Clinical Pharmacognosy Lab., Department of Pharmacy Practice, WHO/PAHO Collaborating Centre for Traditional Medicine, College of Pharmacy, University of Illinois at Chicago, IL 60612, United States.
Pharmacogenomics Lab., Department of Biosciences, Barkatullah University, Bhopal, Madhya Pradesh 462026, India.
Curr Drug Discov Technol. 2021;18(1):95-104. doi: 10.2174/1570163817666200127112928.
Purified fractions from a Boswellia serrata Roxb. Ex.

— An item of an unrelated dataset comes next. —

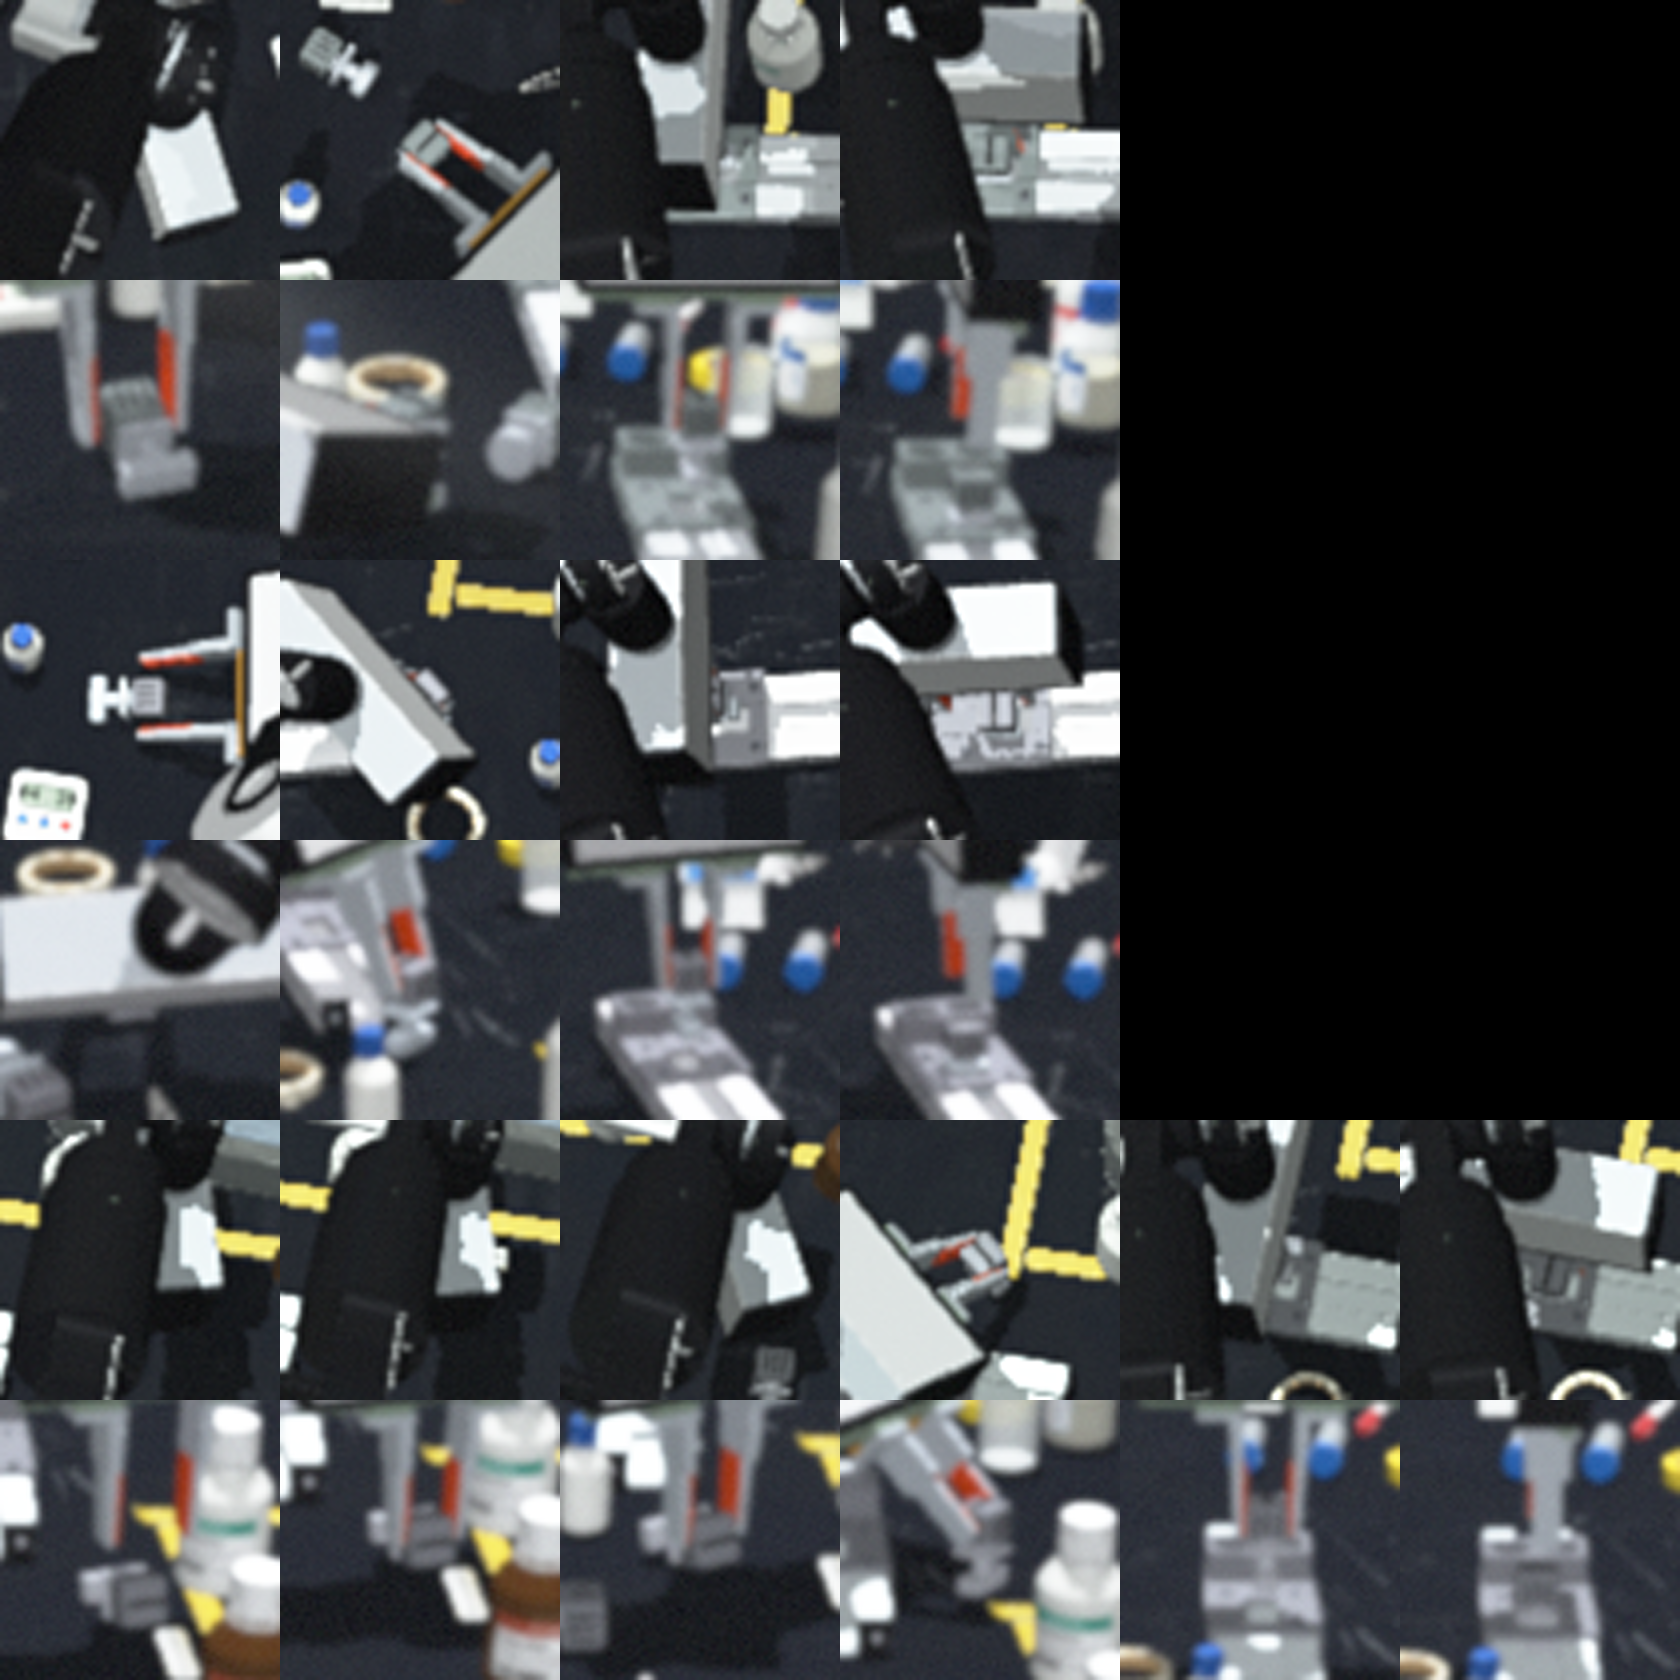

Colebr. (Burseraceae) extract (ETOH and DCM) contain biologically active compounds that are well known for having inflammation inhibitory properties. In this work, the purified fractions were tested in-vitro for LTC, LTA and COX-2 activities using ELISA and qPCR was performed to determine gene regulation in human leukemia (HL-60) Cells. Two D-imaging tomography was performed to determine the anti-inflammatory activities of the fractions in BALB/c mouse model of lung inflammation.
To evaluate anti-inflammatory activities of bioactive compounds of Boswellia serrata purified fractions.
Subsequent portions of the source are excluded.